With a nervous backward glance over his shoulder he wrapped himself in a huge white sheet.
It was difficult to make ourselves heard in the great echoing bath hall. Water dripped and streamed everywhere. Robust attendants were kneading, washing, rinsing, slapping the bare bodies of the bathers. Wherever I looked there were sheets with yellow legs protruding from them and, here and there, a muscular arm. Four or five white-sheeted figures drifted like ghosts toward the cabinet baths. My friend, the professor, with eye-glasses on his nose, otherwise completely nude, trampled in an ice cold footbath, his thin nose pointed heavenwards and his long beard waving jerkily aloft. For the past fifteen minutes the professor had been shouting, "Bruhahaha ... !"
"This is no place to talk," declared the pastry-cook. ''Come in here."
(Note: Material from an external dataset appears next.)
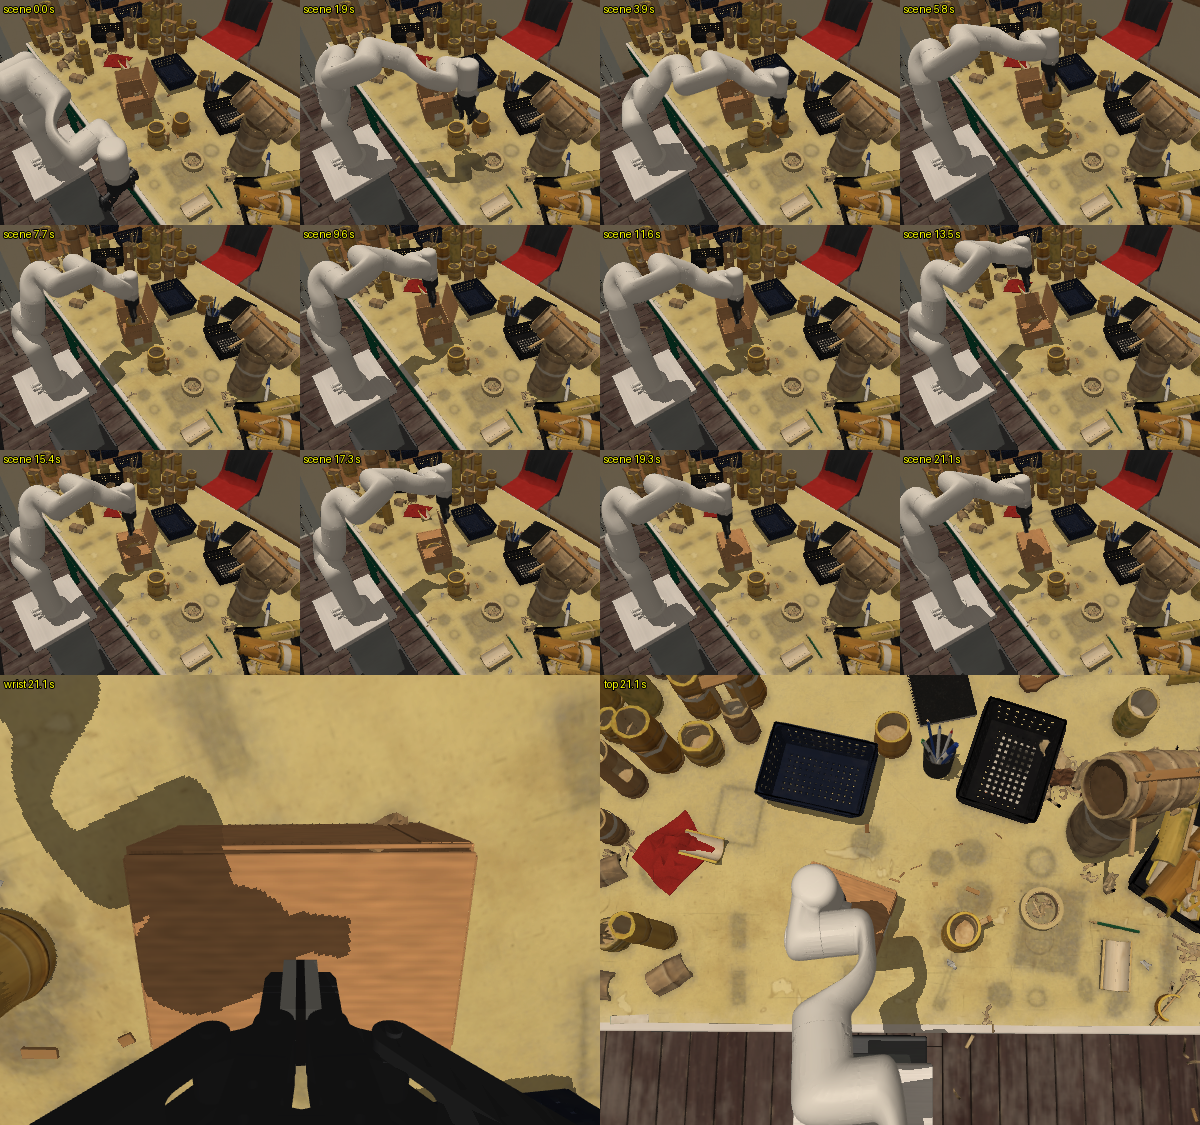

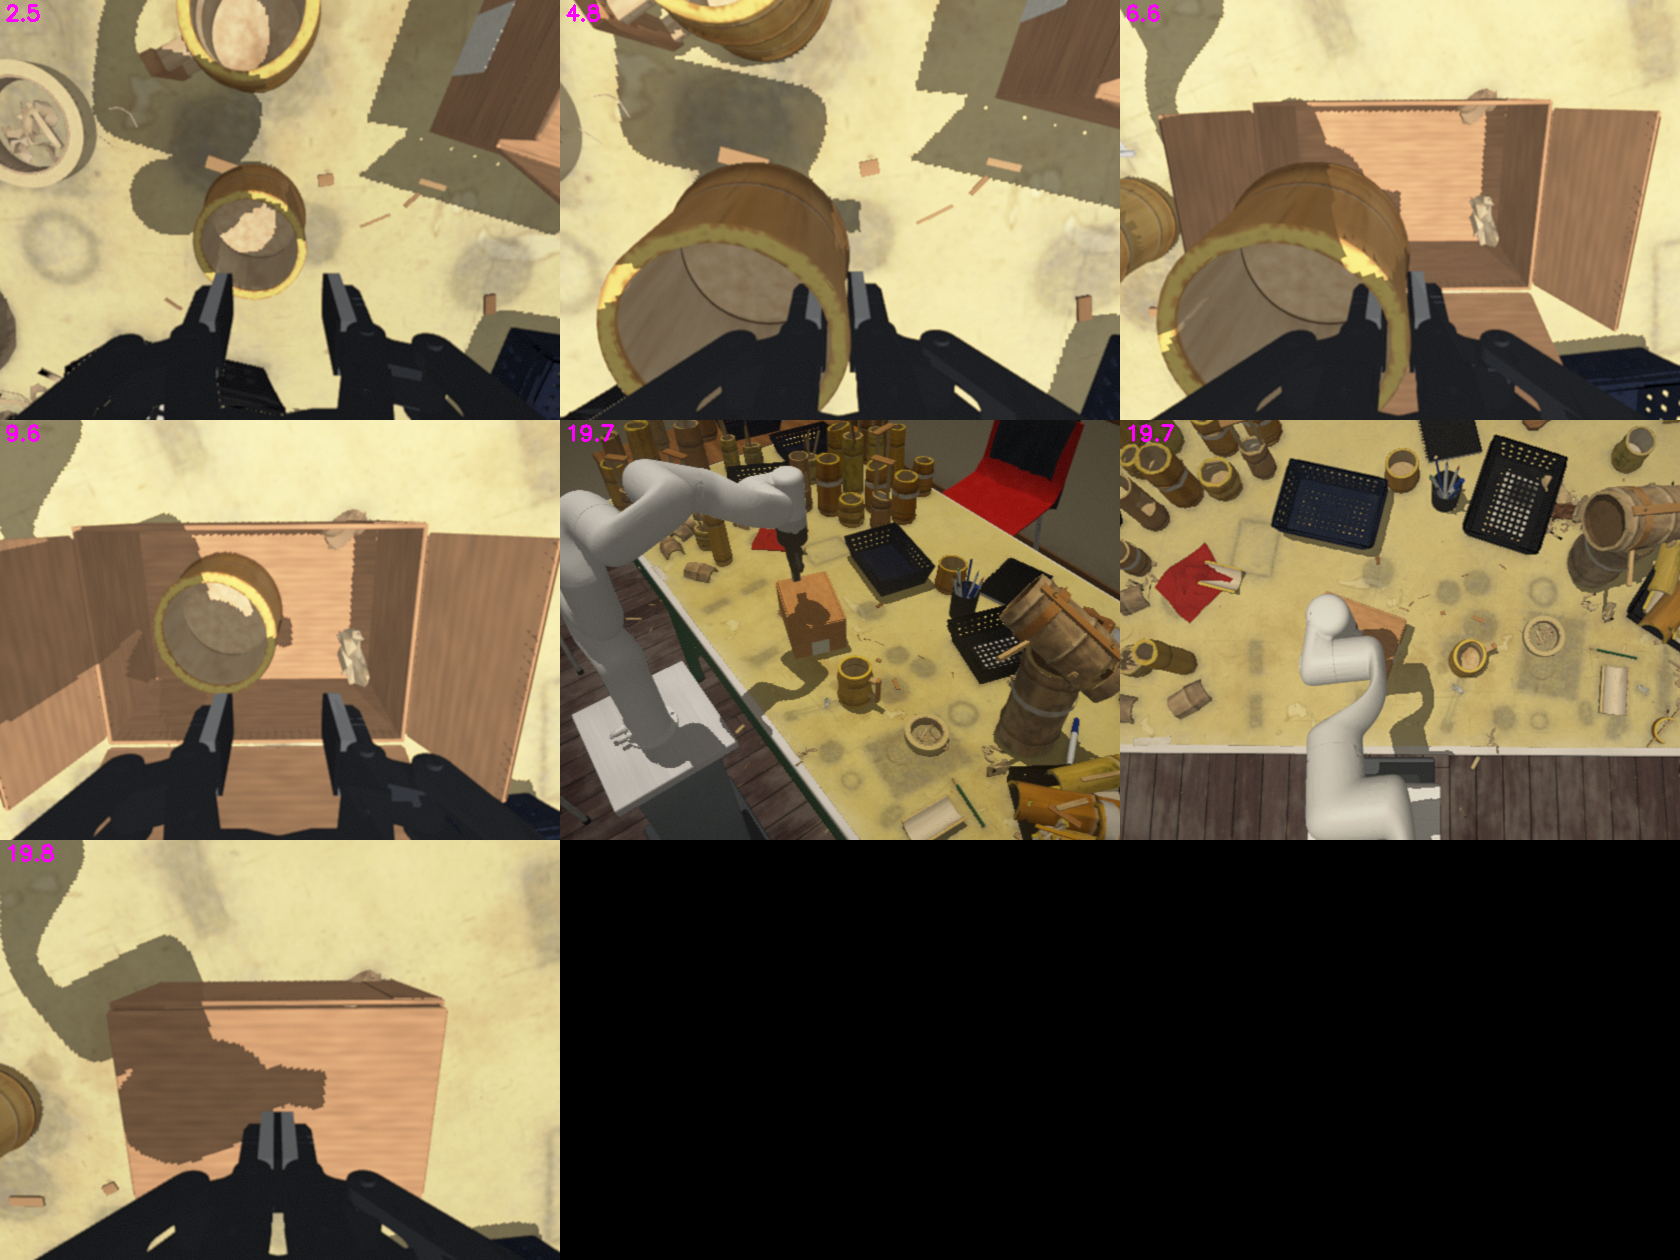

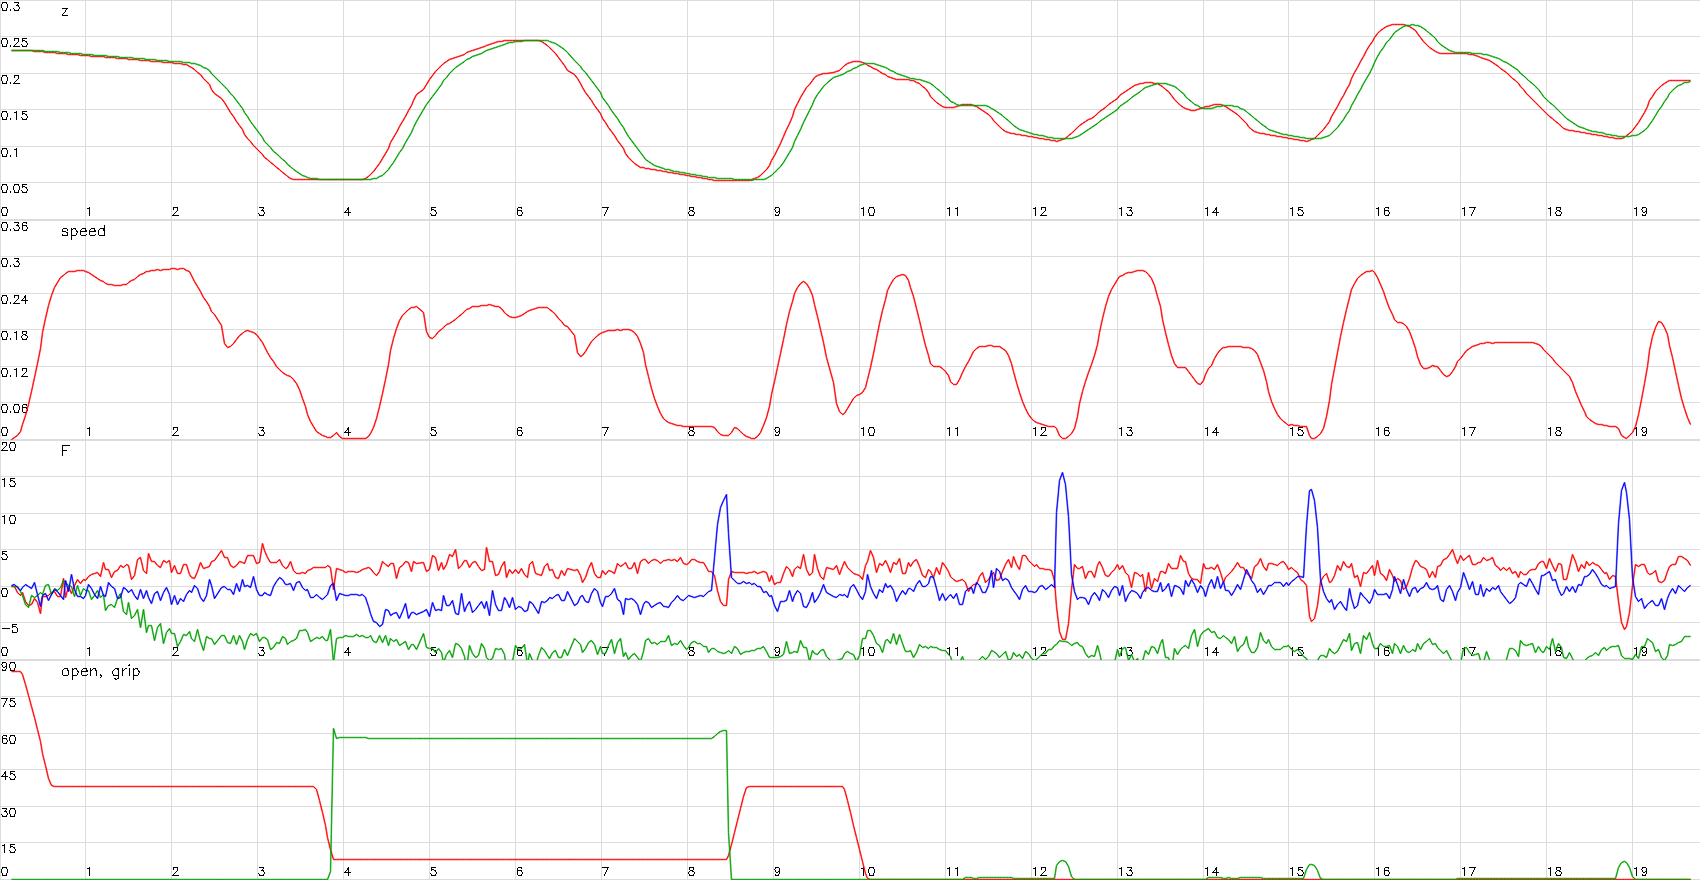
We entered the so-called drying room. On the last cot, away off in a corner, wrapped in a sheet, lay a man, asleep. I too wrapped myself in a sheet, spread another sheet over the cot. . . . Sheets, everywhere sheets.
"MY malady," observed the pastry-cook, "has a Latin name—traumatic psvchoneurosis."
Sitting, he bowed slightly as if he were introducing himself.
"Ah!" I said, restraining a smile, and nodding in formal acknowledgment.
"Trauma," he explained, "means shock, a shock that upsets one's life. Psycho, psychology—deuce take it—is the same as soul. Neurosis means disease of the nerves; comes from neur, the nerve."
"You live in Budapest?"
"No, in Ofen. I have a pastry shop there."
"You were going to tell me about the shock that . . . upset your life."
"Yes. As an author the case will interest you. In the first place you must know that my wife died. There were five children. What does a man do in a case like that? I took unto myself a new wife. Her maiden name I won't mention. You probably know the family—Budapest people. You are well acquainted in Budapest?
"Yes."
"All the more reason. Well, I married her. One afternoon I came home at three—"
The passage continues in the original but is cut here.